Medium modifications for light and heavy nuclear clusters in simulations of core collapse supernovae -- Impact on equation of state and weak interactions

TL;DR

This paper develops a new nuclear equation of state considering nuclear clusters for core collapse supernova simulations, revealing limitations of previous models and assessing the impact on supernova dynamics and neutrino emissions.

Contribution

It introduces a novel approach for describing nuclear clusters, incorporating quasiparticle and continuum correlations, and evaluates their effects in supernova models.

Findings

The new EOS accounts for interactions and continuum effects in nuclear clusters.

The inclusion of light cluster weak processes has minimal impact on supernova dynamics.

The traditional statistical equilibrium approach is invalid near saturation density.

Abstract

The present article investigates the role of heavy nuclear clusters and weakly bound light nuclear clusters based on a newly developed equation of state for core collapse supernova studies.
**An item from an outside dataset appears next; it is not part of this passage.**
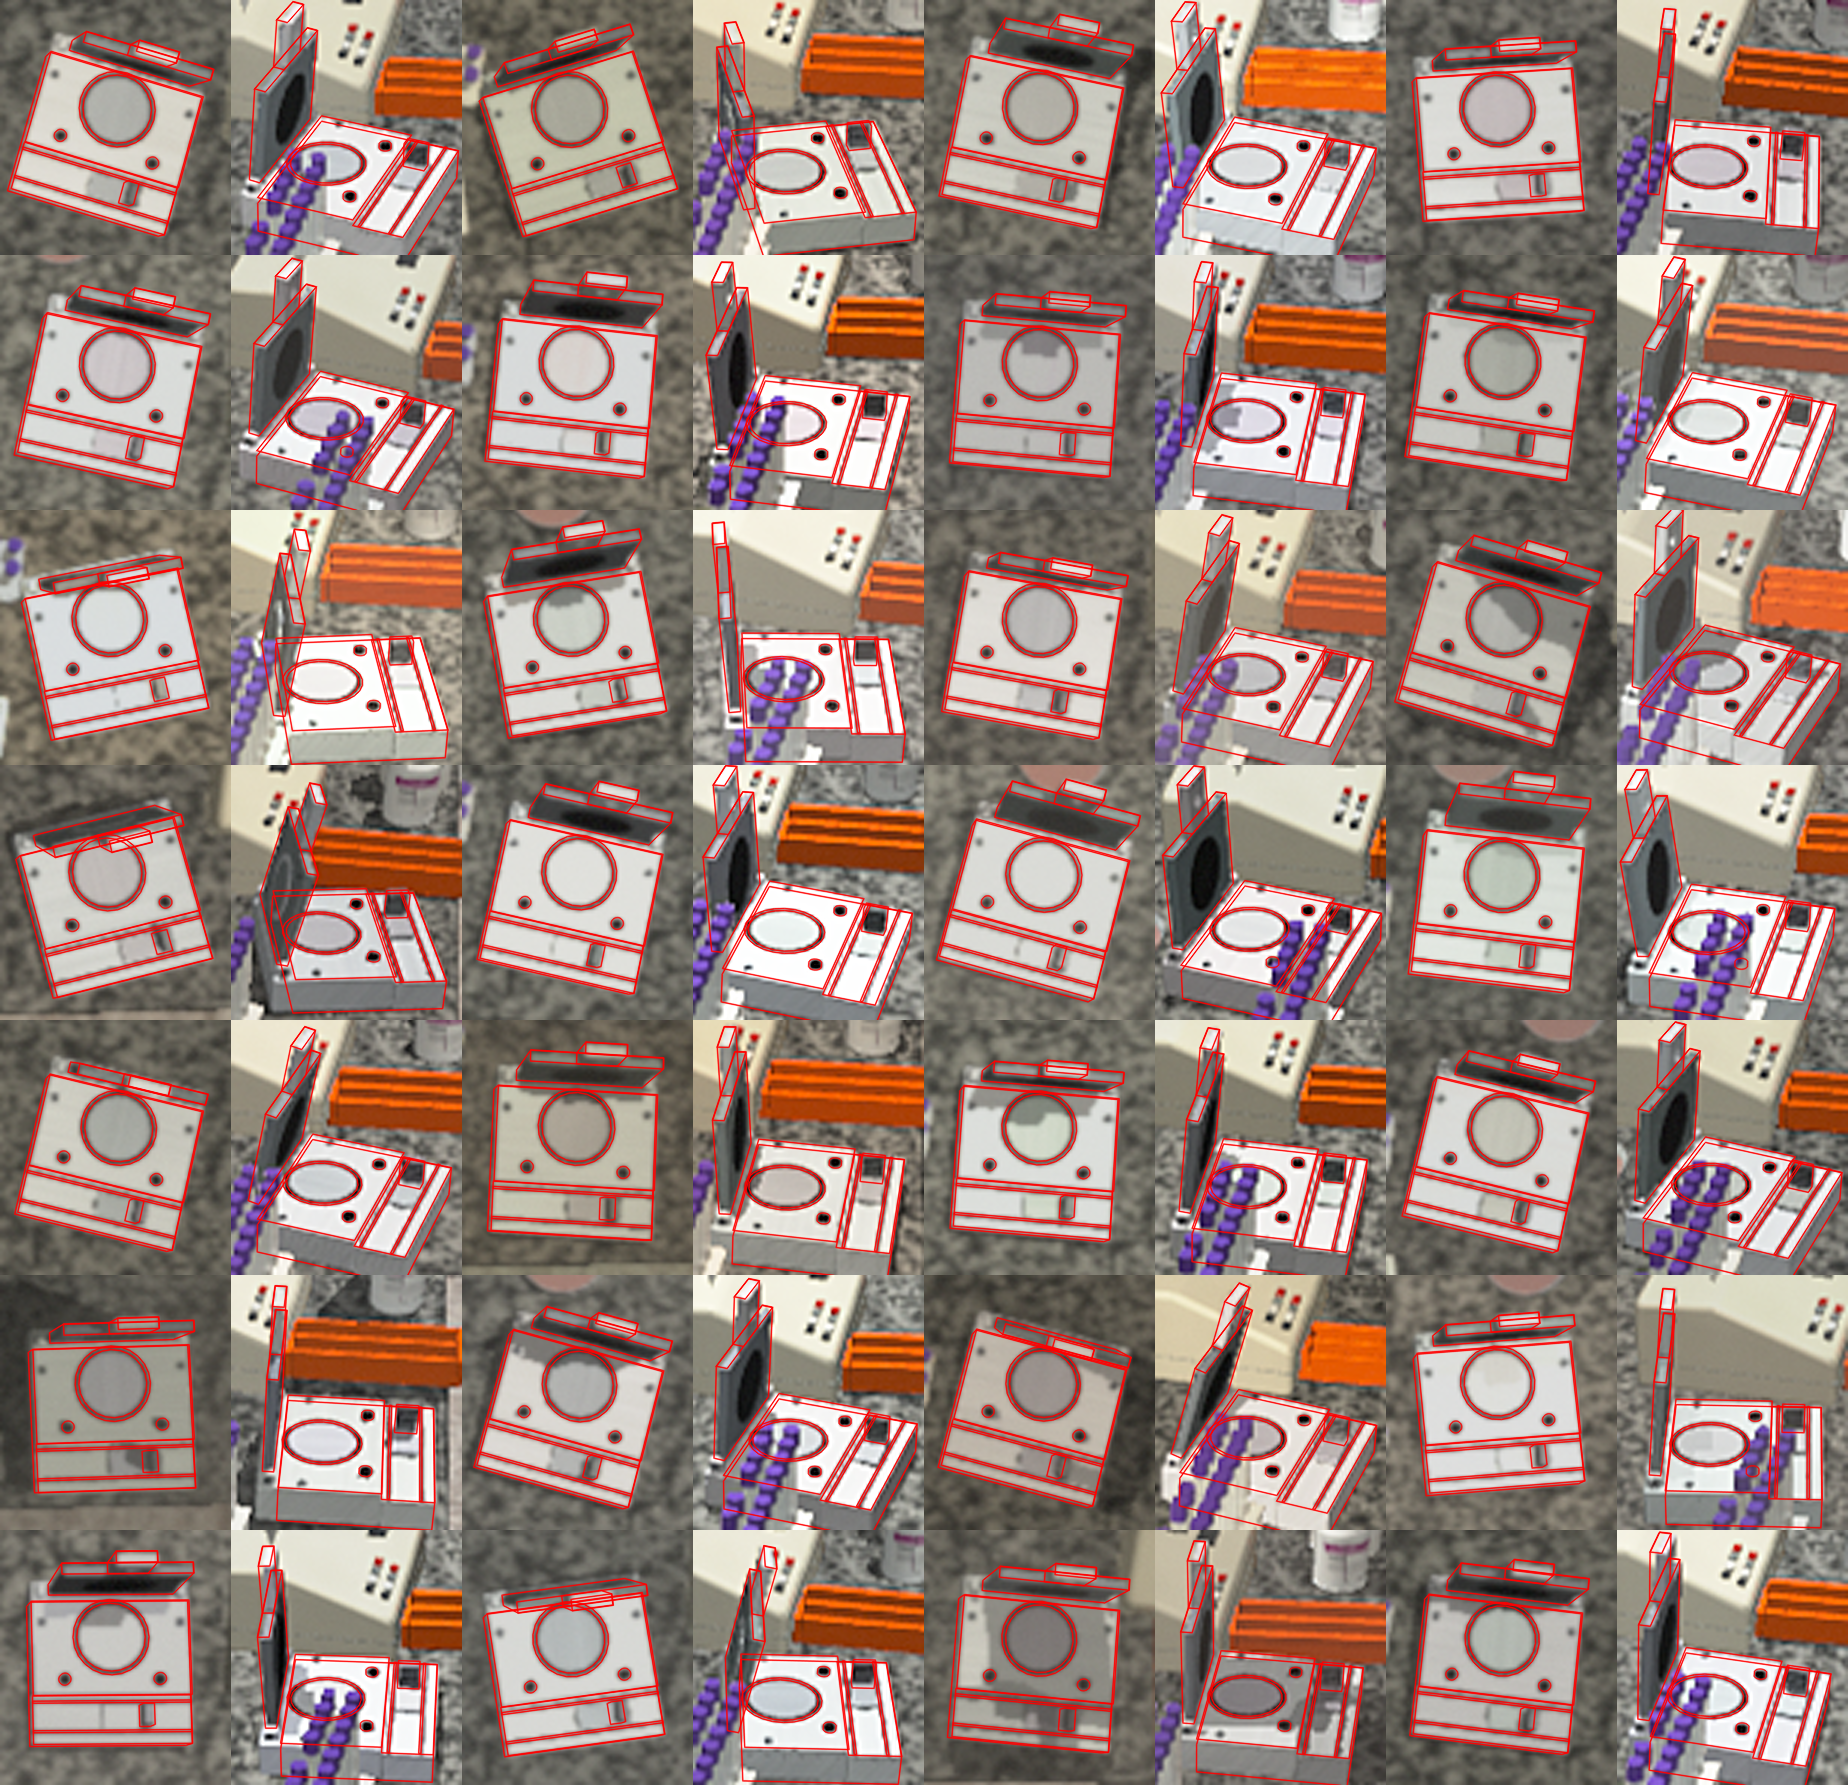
A novel approach is brought forward for the description of nuclear clusters, taking into account the quasiparticle approach and continuum correlations. It demonstrates that the commonly employed nuclear statistical equilibrium approach, based on non-interacting particles, for the description of light and heavy clusters becomes invalid for warm nuclear matter near the saturation density. This has important consequences for studies of core collapse supernovae. To this end, we implement this nuclear equation of state provided for arbitrary temperature, baryon density and isospin asymmetry, to spherically symmetric core collapse supernova simulations in order to study the impact on the dynamics as well as on the neutrino emission. For the inclusion of a set of weak processes involving light clusters the rate expressions are derived, including medium modifications at the mean field level. A substantial impact from the inclusion of a variety of weak reactions involving light clusters on the post bounce dynamics nor on the neutrino emission could not be found.